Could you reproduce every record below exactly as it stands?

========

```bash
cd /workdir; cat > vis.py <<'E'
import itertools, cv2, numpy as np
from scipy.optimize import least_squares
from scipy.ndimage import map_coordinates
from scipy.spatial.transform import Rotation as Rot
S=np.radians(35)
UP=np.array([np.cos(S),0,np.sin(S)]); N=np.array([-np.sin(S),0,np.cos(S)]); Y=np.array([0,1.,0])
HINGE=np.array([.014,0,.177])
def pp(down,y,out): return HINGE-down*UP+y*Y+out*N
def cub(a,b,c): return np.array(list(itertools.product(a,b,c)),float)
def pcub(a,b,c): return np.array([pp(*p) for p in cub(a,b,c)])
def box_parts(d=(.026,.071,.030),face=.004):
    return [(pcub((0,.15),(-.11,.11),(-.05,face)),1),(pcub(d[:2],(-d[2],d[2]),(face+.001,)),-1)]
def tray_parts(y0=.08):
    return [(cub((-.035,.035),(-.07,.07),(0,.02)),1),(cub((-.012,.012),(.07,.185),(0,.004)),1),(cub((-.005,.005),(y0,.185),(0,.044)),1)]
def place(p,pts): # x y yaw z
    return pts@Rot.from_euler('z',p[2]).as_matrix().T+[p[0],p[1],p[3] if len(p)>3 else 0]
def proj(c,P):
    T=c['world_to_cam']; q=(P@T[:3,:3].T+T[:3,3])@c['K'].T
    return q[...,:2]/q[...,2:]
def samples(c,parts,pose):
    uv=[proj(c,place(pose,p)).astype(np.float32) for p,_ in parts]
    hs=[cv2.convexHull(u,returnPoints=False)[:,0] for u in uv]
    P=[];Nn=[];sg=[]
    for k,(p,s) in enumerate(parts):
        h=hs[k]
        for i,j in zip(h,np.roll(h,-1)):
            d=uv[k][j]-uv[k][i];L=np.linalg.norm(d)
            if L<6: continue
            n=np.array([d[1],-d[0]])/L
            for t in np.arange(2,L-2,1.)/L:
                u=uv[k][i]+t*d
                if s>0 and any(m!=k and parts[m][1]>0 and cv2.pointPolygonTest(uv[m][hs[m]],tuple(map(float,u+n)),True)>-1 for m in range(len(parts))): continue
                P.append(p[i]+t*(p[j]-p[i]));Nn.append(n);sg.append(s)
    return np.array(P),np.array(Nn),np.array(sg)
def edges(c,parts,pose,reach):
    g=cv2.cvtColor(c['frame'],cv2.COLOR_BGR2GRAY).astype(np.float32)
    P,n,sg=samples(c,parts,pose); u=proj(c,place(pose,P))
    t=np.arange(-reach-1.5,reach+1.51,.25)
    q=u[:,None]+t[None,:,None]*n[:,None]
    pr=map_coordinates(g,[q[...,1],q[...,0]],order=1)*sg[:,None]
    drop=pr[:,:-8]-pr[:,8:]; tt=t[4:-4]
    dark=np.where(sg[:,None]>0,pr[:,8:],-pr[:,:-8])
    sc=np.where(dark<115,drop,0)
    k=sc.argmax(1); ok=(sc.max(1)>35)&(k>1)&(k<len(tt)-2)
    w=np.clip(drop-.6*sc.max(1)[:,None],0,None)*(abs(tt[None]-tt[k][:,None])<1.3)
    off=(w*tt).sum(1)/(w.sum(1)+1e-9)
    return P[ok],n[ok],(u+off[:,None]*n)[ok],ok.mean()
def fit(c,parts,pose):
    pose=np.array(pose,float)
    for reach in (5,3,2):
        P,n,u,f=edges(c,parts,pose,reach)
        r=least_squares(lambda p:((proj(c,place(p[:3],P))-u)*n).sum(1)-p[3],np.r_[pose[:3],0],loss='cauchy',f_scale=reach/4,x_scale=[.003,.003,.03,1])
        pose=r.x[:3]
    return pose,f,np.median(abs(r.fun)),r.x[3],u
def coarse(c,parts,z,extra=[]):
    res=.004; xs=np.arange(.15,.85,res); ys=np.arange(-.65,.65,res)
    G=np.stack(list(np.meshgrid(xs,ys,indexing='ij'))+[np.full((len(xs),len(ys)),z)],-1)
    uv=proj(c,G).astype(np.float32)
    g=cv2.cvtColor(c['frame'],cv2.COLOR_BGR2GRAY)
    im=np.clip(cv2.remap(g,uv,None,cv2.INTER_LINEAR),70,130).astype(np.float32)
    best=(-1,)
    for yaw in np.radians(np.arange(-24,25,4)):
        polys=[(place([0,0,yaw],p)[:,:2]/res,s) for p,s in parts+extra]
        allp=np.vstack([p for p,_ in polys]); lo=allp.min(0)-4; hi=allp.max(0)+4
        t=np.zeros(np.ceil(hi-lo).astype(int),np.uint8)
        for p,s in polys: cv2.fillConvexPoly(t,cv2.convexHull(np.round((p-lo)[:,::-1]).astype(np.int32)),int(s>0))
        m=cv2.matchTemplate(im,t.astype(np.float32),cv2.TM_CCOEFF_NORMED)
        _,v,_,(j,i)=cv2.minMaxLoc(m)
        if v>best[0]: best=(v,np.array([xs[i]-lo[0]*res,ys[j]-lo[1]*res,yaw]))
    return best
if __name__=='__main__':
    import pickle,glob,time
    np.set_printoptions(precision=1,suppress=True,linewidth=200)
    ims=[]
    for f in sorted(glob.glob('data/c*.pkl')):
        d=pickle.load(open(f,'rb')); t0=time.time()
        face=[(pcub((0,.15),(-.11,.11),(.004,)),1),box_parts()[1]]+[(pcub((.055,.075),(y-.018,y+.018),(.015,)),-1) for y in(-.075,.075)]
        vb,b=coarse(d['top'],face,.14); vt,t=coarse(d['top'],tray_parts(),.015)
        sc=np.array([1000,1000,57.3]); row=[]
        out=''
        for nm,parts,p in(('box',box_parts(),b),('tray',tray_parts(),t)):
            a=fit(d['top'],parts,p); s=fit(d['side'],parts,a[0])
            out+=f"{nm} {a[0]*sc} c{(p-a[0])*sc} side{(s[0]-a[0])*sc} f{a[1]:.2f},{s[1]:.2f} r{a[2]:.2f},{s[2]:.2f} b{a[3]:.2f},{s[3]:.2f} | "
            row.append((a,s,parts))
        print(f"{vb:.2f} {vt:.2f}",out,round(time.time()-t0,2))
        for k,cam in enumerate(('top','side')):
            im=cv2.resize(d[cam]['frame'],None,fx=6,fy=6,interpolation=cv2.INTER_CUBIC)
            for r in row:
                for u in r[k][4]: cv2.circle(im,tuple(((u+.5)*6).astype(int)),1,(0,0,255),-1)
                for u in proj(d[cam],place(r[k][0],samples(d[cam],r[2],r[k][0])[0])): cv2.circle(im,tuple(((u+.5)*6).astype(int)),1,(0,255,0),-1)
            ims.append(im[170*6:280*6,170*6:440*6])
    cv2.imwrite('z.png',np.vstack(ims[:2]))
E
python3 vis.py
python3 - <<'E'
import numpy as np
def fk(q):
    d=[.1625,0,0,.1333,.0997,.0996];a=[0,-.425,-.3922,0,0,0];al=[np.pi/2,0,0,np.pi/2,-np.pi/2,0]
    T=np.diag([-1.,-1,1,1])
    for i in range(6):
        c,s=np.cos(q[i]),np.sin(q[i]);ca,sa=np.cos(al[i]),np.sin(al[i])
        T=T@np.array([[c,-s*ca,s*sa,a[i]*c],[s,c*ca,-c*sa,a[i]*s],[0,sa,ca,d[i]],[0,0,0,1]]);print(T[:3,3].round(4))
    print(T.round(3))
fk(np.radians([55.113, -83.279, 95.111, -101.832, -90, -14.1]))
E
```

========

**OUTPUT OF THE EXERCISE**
```bash
cd /workdir; cat > vis.py <<'E'
import itertools, cv2, numpy as np
from scipy.optimize import least_squares
from scipy.ndimage import map_coordinates
from scipy.spatial.transform import Rotation as Rot
S=np.radians(35)
UP=np.array([np.cos(S),0,np.sin(S)]); N=np.array([-np.sin(S),0,np.cos(S)]); Y=np.array([0,1.,0])
HINGE=np.array([.014,0,.177])
def pp(down,y,out): return HINGE-down*UP+y*Y+out*N
def cub(a,b,c): return np.array(list(itertools.product(a,b,c)),float)
def pcub(a,b,c): return np.array([pp(*p) for p in cub(a,b,c)])
def box_parts(d=(.026,.071,.030),face=.004):
    return [(pcub((0,.15),(-.11,.11),(-.05,face)),1),(pcub(d[:2],(-d[2],d[2]),(face+.001,)),-1)]
def tray_parts(y0=.08):
    return [(cub((-.035,.035),(-.07,.07),(0,.02)),1),(cub((-.012,.012),(.07,.185),(0,.004)),1),(cub((-.005,.005),(y0,.185),(0,.044)),1)]
def place(p,pts): # x y yaw z
    return pts@Rot.from_euler('z',p[2]).as_matrix().T+[p[0],p[1],p[3] if len(p)>3 else 0]
def proj(c,P):
    T=c['world_to_cam']; q=(P@T[:3,:3].T+T[:3,3])@c['K'].T
    return q[...,:2]/q[...,2:]
def samples(c,parts,pose):
    uv=[proj(c,place(pose,p)).astype(np.float32) for p,_ in parts]
    hs=[cv2.convexHull(u,returnPoints=False)[:,0] for u in uv]
    P=[];Nn=[];sg=[]
    for k,(p,s) in enumerate(parts):
        h=hs[k]
        for i,j in zip(h,np.roll(h,-1)):
            d=uv[k][j]-uv[k][i];L=np.linalg.norm(d)
            if L<6: continue
            n=np.array([d[1],-d[0]])/L
            for t in np.arange(2,L-2,1.)/L:
                u=uv[k][i]+t*d
                if s>0 and any(m!=k and parts[m][1]>0 and cv2.pointPolygonTest(uv[m][hs[m]],tuple(map(float,u+n)),True)>-1 for m in range(len(parts))): continue
                P.append(p[i]+t*(p[j]-p[i]));Nn.append(n);sg.append(s)
    return np.array(P),np.array(Nn),np.array(sg)
def edges(c,parts,pose,reach):
    g=cv2.cvtColor(c['frame'],cv2.COLOR_BGR2GRAY).astype(np.float32)
    P,n,sg=samples(c,parts,pose); u=proj(c,place(pose,P))
    t=np.arange(-reach-1.5,reach+1.51,.25)
    q=u[:,None]+t[None,:,None]*n[:,None]
    pr=map_coordinates(g,[q[...,1],q[...,0]],order=1)*sg[:,None]
    drop=pr[:,:-8]-pr[:,8:]; tt=t[4:-4]
    dark=np.where(sg[:,None]>0,pr[:,8:],-pr[:,:-8])
    sc=np.where(dark<115,drop,0)
    k=sc.argmax(1); ok=(sc.max(1)>35)&(k>1)&(k<len(tt)-2)
    w=np.clip(drop-.6*sc.max(1)[:,None],0,None)*(abs(tt[None]-tt[k][:,None])<1.3)
    off=(w*tt).sum(1)/(w.sum(1)+1e-9)
    return P[ok],n[ok],(u+off[:,None]*n)[ok],ok.mean()
def fit(c,parts,pose):
    pose=np.array(pose,float)
    for reach in (5,3,2):
        P,n,u,f=edges(c,parts,pose,reach)
        r=least_squares(lambda p:((proj(c,place(p[:3],P))-u)*n).sum(1)-p[3],np.r_[pose[:3],0],loss='cauchy',f_scale=reach/4,x_scale=[.003,.003,.03,1])
        pose=r.x[:3]
    return pose,f,np.median(abs(r.fun)),r.x[3],u
def coarse(c,parts,z,extra=[]):
    res=.004; xs=np.arange(.15,.85,res); ys=np.arange(-.65,.65,res)
    G=np.stack(list(np.meshgrid(xs,ys,indexing='ij'))+[np.full((len(xs),len(ys)),z)],-1)
    uv=proj(c,G).astype(np.float32)
    g=cv2.cvtColor(c['frame'],cv2.COLOR_BGR2GRAY)
    im=np.clip(cv2.remap(g,uv,None,cv2.INTER_LINEAR),70,130).astype(np.float32)
    best=(-1,)
    for yaw in np.radians(np.arange(-24,25,4)):
        polys=[(place([0,0,yaw],p)[:,:2]/res,s) for p,s in parts+extra]
        allp=np.vstack([p for p,_ in polys]); lo=allp.min(0)-4; hi=allp.max(0)+4
        t=np.zeros(np.ceil(hi-lo).astype(int),np.uint8)
        for p,s in polys: cv2.fillConvexPoly(t,cv2.convexHull(np.round((p-lo)[:,::-1]).astype(np.int32)),int(s>0))
        m=cv2.matchTemplate(im,t.astype(np.float32),cv2.TM_CCOEFF_NORMED)
        _,v,_,(j,i)=cv2.minMaxLoc(m)
        if v>best[0]: best=(v,np.array([xs[i]-lo[0]*res,ys[j]-lo[1]*res,yaw]))
    return best
if __name__=='__main__':
    import pickle,glob,time
    np.set_printoptions(precision=1,suppress=True,linewidth=200)
    ims=[]
    for f in sorted(glob.glob('data/c*.pkl')):
        d=pickle.load(open(f,'rb')); t0=time.time()
        face=[(pcub((0,.15),(-.11,.11),(.004,)),1),box_parts()[1]]+[(pcub((.055,.075),(y-.018,y+.018),(.015,)),-1) for y in(-.075,.075)]
        vb,b=coarse(d['top'],face,.14); vt,t=coarse(d['top'],tray_parts(),.015)
        sc=np.array([1000,1000,57.3]); row=[]
        out=''
        for nm,parts,p in(('box',box_parts(),b),('tray',tray_parts(),t)):
            a=fit(d['top'],parts,p); s=fit(d['side'],parts,a[0])
            out+=f"{nm} {a[0]*sc} c{(p-a[0])*sc} side{(s[0]-a[0])*sc} f{a[1]:.2f},{s[1]:.2f} r{a[2]:.2f},{s[2]:.2f} b{a[3]:.2f},{s[3]:.2f} | "
            row.append((a,s,parts))
        print(f"{vb:.2f} {vt:.2f}",out,round(time.time()-t0,2))
        for k,cam in enumerate(('top','side')):
            im=cv2.resize(d[cam]['frame'],None,fx=6,fy=6,interpolation=cv2.INTER_CUBIC)
            for r in row:
                for u in r[k][4]: cv2.circle(im,tuple(((u+.5)*6).astype(int)),1,(0,0,255),-1)
                for u in proj(d[cam],place(r[k][0],samples(d[cam],r[2],r[k][0])[0])): cv2.circle(im,tuple(((u+.5)*6).astype(int)),1,(0,255,0),-1)
            ims.append(im[170*6:280*6,170*6:440*6])
    cv2.imwrite('z.png',np.vstack(ims[:2]))
E
python3 vis.py
python3 - <<'E'
import numpy as np
def fk(q):
    d=[.1625,0,0,.1333,.0997,.0996];a=[0,-.425,-.3922,0,0,0];al=[np.pi/2,0,0,np.pi/2,-np.pi/2,0]
    T=np.diag([-1.,-1,1,1])
    for i in range(6):
        c,s=np.cos(q[i]),np.sin(q[i]);ca,sa=np.cos(al[i]),np.sin(al[i])
        T=T@np.array([[c,-s*ca,s*sa,a[i]*c],[s,c*ca,-c*sa,a[i]*s],[0,sa,ca,d[i]],[0,0,0,1]]);print(T[:3,3].round(4))
    print(T.round(3))
fk(np.radians([55.113, -83.279, 95.111, -101.832, -90, -14.1]))
E
```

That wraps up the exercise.